Она погрузилась в спокойное, почти триумфальное счастье. Пытка неизвестностью кончилась. И он, так же, как она, мучился страхами и неуверенностью — они были равны в своих чувствах. «Я люблю его, люблю его всего». Она могла сказать это, чувствуя, что уже знает его, и каждую ночь говорила это шару, и Лев величественно рычал, а Орион сдерживал свой шаг, чтобы издать победный крик. Ян был, как Орион — он всегда был Орионом: чудом, силуэтом в небе и в сердце, красивым и внушающим благоговение.

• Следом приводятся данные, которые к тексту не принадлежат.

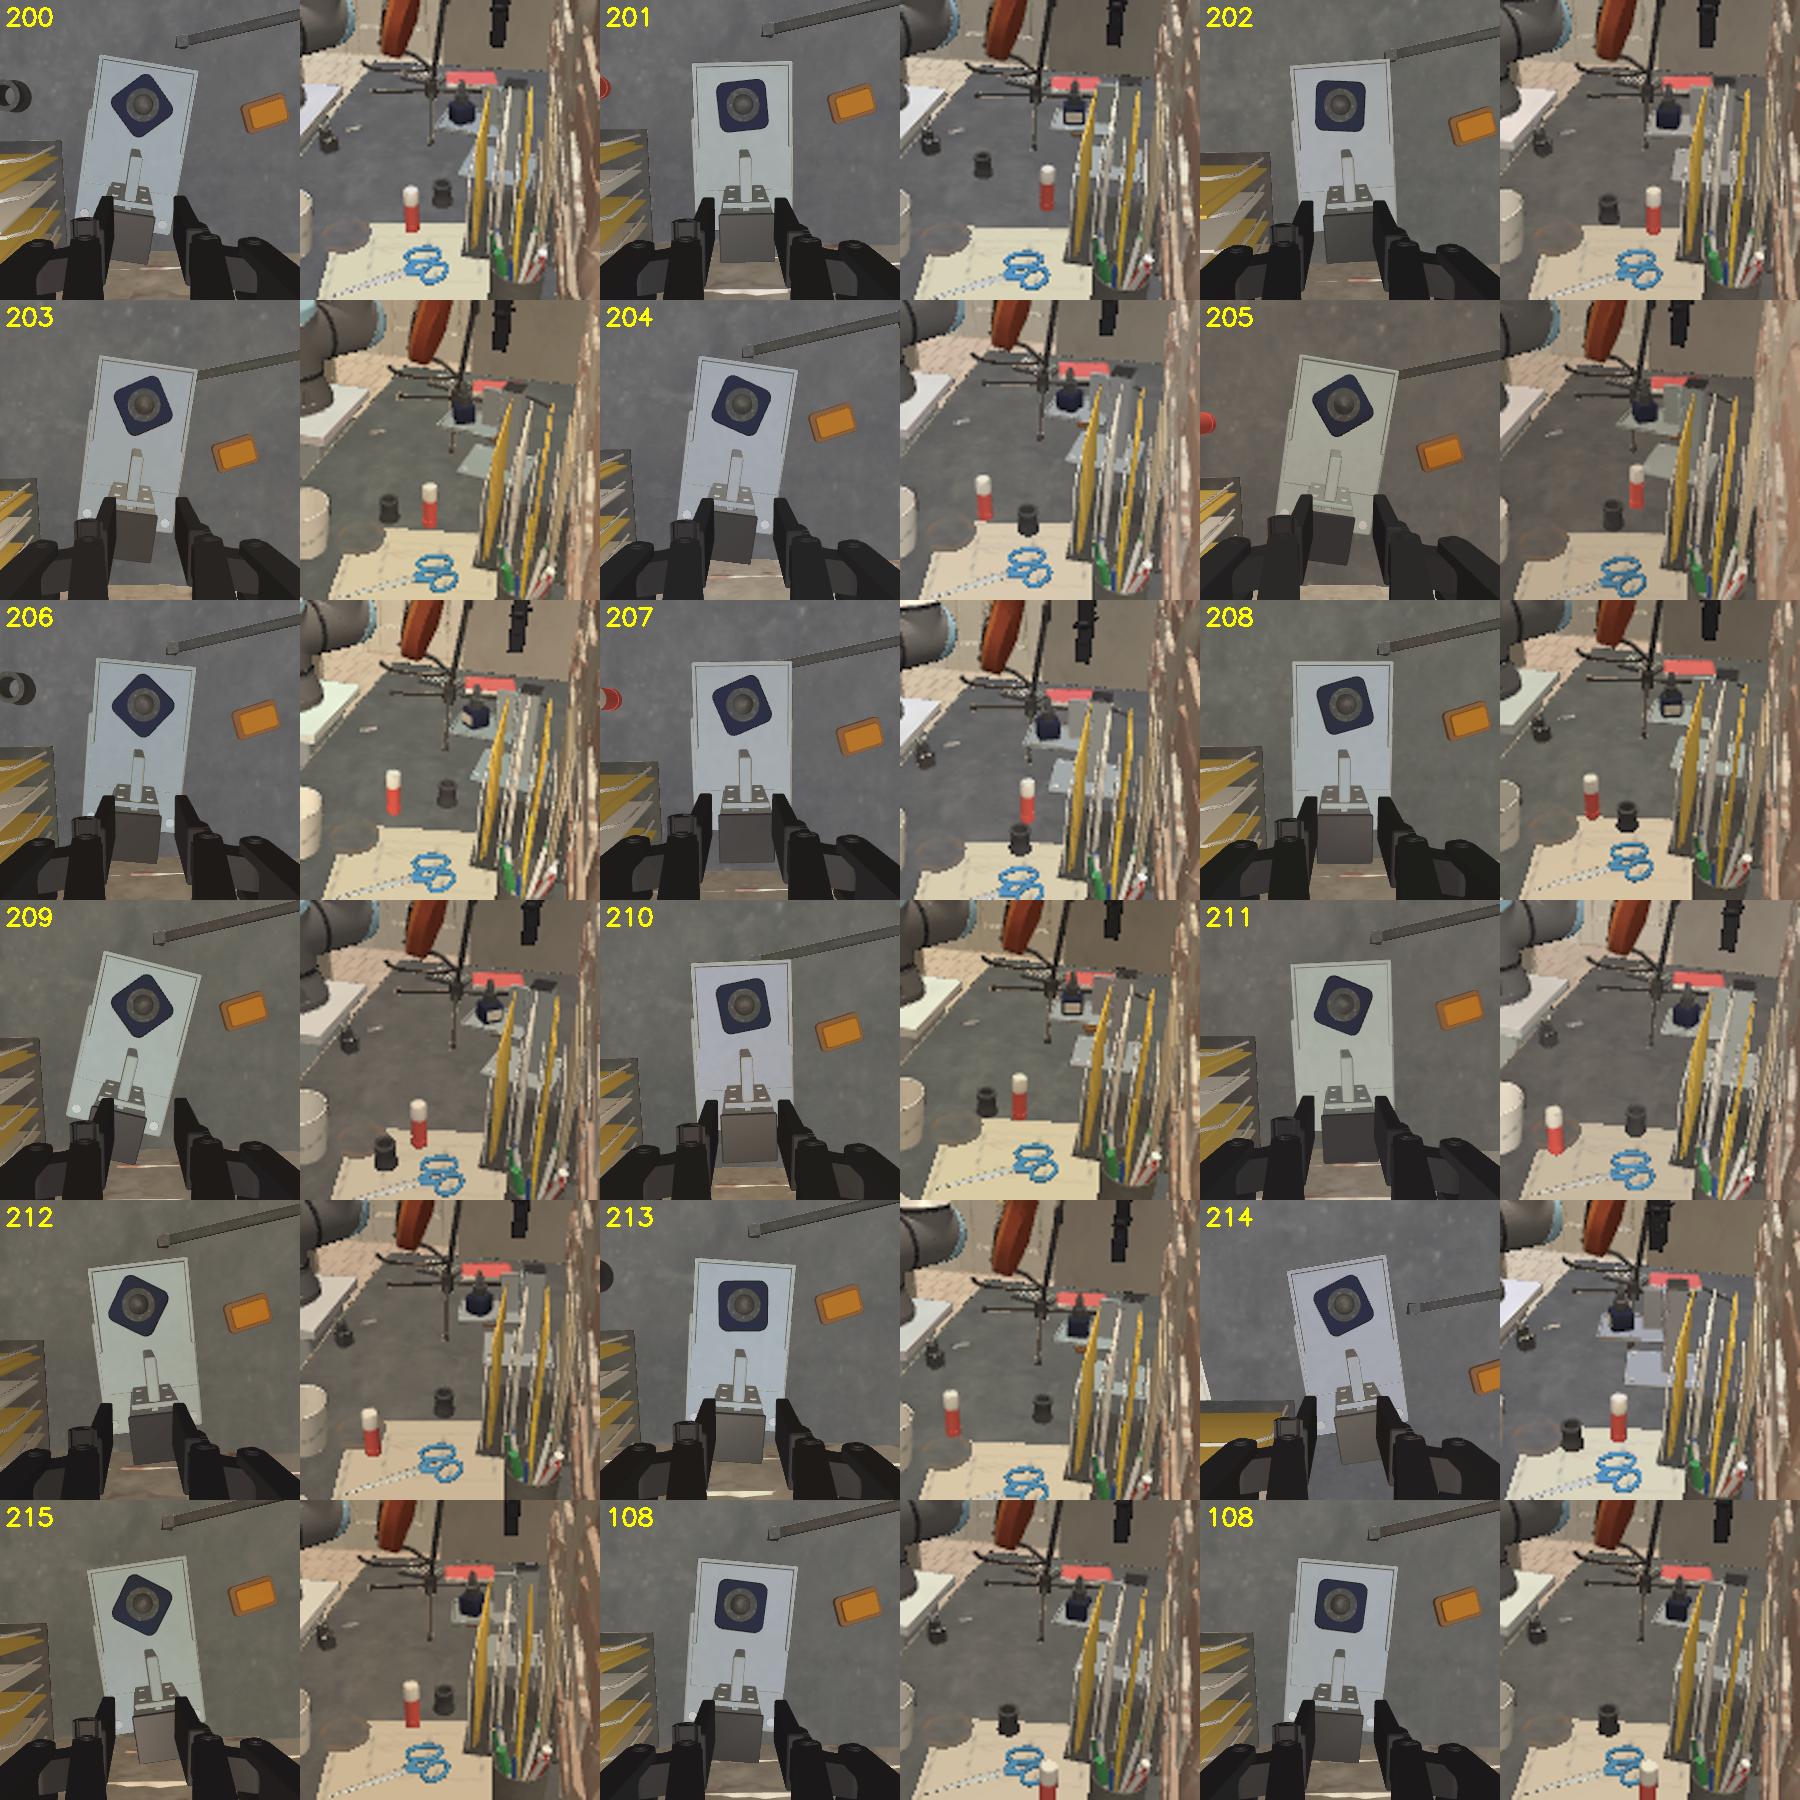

Старясь удержать счастье того мгновения, Элизабет села на шезлонге и наклонилась вперед, положив подбородок на руку. Она смотрела на муравьев, длинные караваны которых двигались извилистыми путями по стволу эвкалипта, но думала совсем о другом. Раскручивавшийся в памяти ролик слов и образов нес правду о прошлом, правду о том, почему она любила его. Она любила его с самой первой встречи, и с тех пор, постепенно, перед ней открывались все новые и новые грани его души. Каждая новая черточка, открытая в нем, была вознаграждением и подтверждением того, что она любит его. Другие девушки, как она отлично знала, редко задавались вопросом «почему?», а просто отдавались своим желаниям. Но с ней все было по-другому. Ее любовь была неотъемлемой частью девушки, ум которой спасла от крушения и питала мисс Ламберт. Другая же часть ее еще оставалась объективной, еще наблюдала за ней и Яном как бы со стороны, все еще холодно спрашивала: почему?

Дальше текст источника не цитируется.